Da grande amante della Repubblica Ceca, ho sempre saputo che Tábor era una di quelle città che un giorno avrei dovuto visitare.
Non solo per ragioni prettamente estetiche, ma perchè rappresenta di un punto fondamentale nella storia del paese. Chi non ha mai sentito parlare di Jan Hus e dei suoi seguaci, gli hussiti? Basta essere stati in Piazza della Città Vecchia a Praga. O aver, anche distrattamente, letto che Martin Lutero, fondatore della chiesa protestante, si era ispirato ad un certo riformatore boemo. Hus appunto.

La fondazione di Tábor si deve infatti ad un gruppo abbastanza radicale di suoi seguaci che nel 1420, in fuga da Praga, individuarono nella collina parzialmente fortificata sulle rive del fiume Lužnice il luogo ideale per stabilirsi. Non è un caso che in ceco tábor significhi accampamento, anche se ufficialmente il nome è di natura… biblica!

I suoi fondatori, insieme alla città, volevano costruire una nuova società regolata da leggi divine. Rifiutavano l’opulenza ecclesiasica ed erano convinti dell’uguaglianza tra gli individui, tanto che i nuovi abitanti erano costretti a lasciare i propri averi per condividerli con i concittadini più bisognosi. Uno degli aspetti questo che vedrà gli hussiti chiamati in causa per i secoli a venire da molti leader politici, anche ai giorni nostri. Il nome del fondatore più illustre? Quello del grande condottiero dell’esercito hussita Jan Žižka da Trocnov, ricordato e celebrato in ogni angolo della città.

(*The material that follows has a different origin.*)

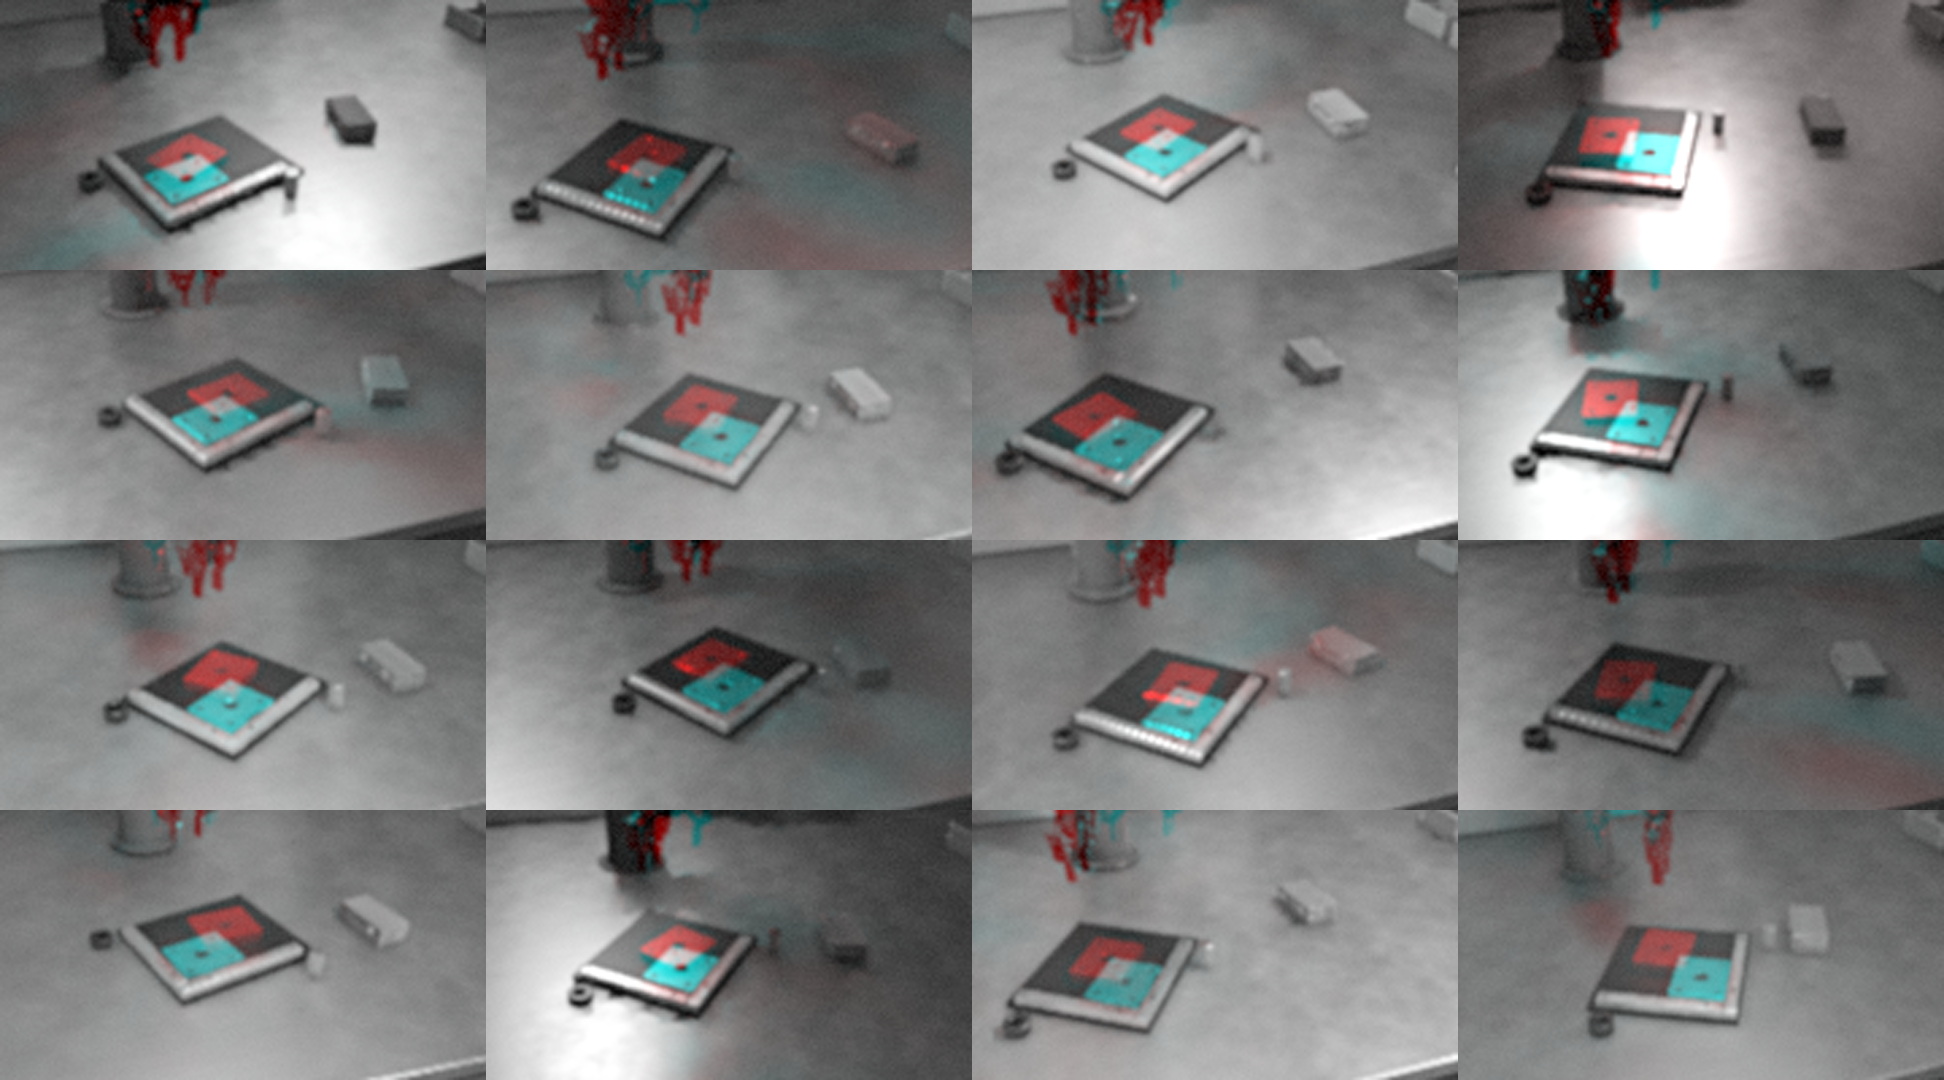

Va da sé che, nel piccolo centro della Boemia Meridionale, ogni edificio custodisce una doppia anima legata indissolubilmente al periodo medievale, nonostante una mescolanza di stili da far girare la testa. Io so solo che ne sono rimasta completamente stregata. Sapevo fosse una meraviglia, ma non pensavo a tali livelli. Bisogna fare sicuramente un applauso all’amministrazione cittadina, che ha portato avanti un lavoro di restauro e conservazione eccezionale, badando anche ai più piccoli dettagli.

Personalmente ho adorato i colori sgargianti delle case, che anche nei vicoletti secondari sono perfette. I bidoni della spazzatura con sopra disegnati fiori, animali, ma anche cavalieri hussiti. I frontoni e le decorazioni.
Tábor è un gioello dal valore inestimabile insomma, da qualsiasi prospettiva la si guardi.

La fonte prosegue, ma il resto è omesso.